Correlation Between Gazit Globe and B Yair
Can any of the company-specific risk be diversified away by investing in both Gazit Globe and B Yair at the same time? Although using a correlation coefficient on its own may not help to predict future stock returns, this module helps to understand the diversifiable risk of combining Gazit Globe and B Yair into the same portfolio, which is an essential part of the fundamental portfolio management process.
By analyzing existing cross correlation between Gazit Globe and B Yair Building, you can compare the effects of market volatilities on Gazit Globe and B Yair and check how they will diversify away market risk if combined in the same portfolio for a given time horizon. You can also utilize pair trading strategies of matching a long position in Gazit Globe with a short position of B Yair. Check out your portfolio center. Please also check ongoing floating volatility patterns of Gazit Globe and B Yair.
Diversification Opportunities for Gazit Globe and B Yair
0.03 | Correlation Coefficient |
Significant diversification
The 3 months correlation between Gazit and BYAR is 0.03. Overlapping area represents the amount of risk that can be diversified away by holding Gazit Globe and B Yair Building in the same portfolio, assuming nothing else is changed.
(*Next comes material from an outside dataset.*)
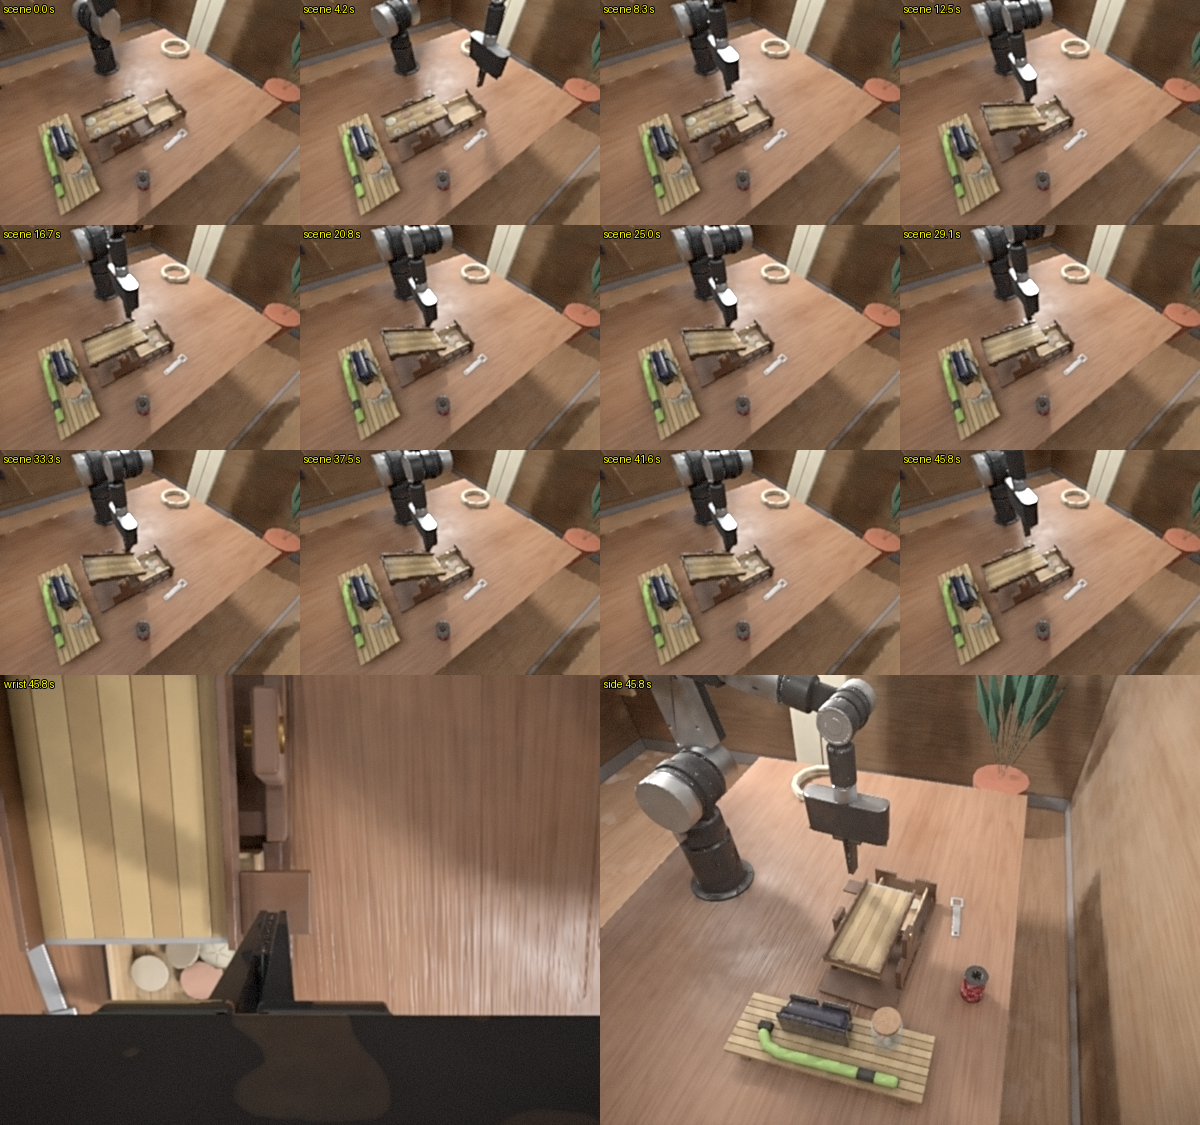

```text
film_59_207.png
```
The correlation between historical prices or returns on B Yair Building and Gazit Globe is a relative statistical measure of the degree to which these equity instruments tend to move together. The correlation coefficient measures the extent to which returns on Gazit Globe are associated (or correlated) with B Yair. Values of the correlation coefficient range from -1 to +1, where. The correlation of zero (0) is possible when the price movement of B Yair Building has no effect on the direction of Gazit Globe i.e., Gazit Globe and B Yair go up and down completely randomly.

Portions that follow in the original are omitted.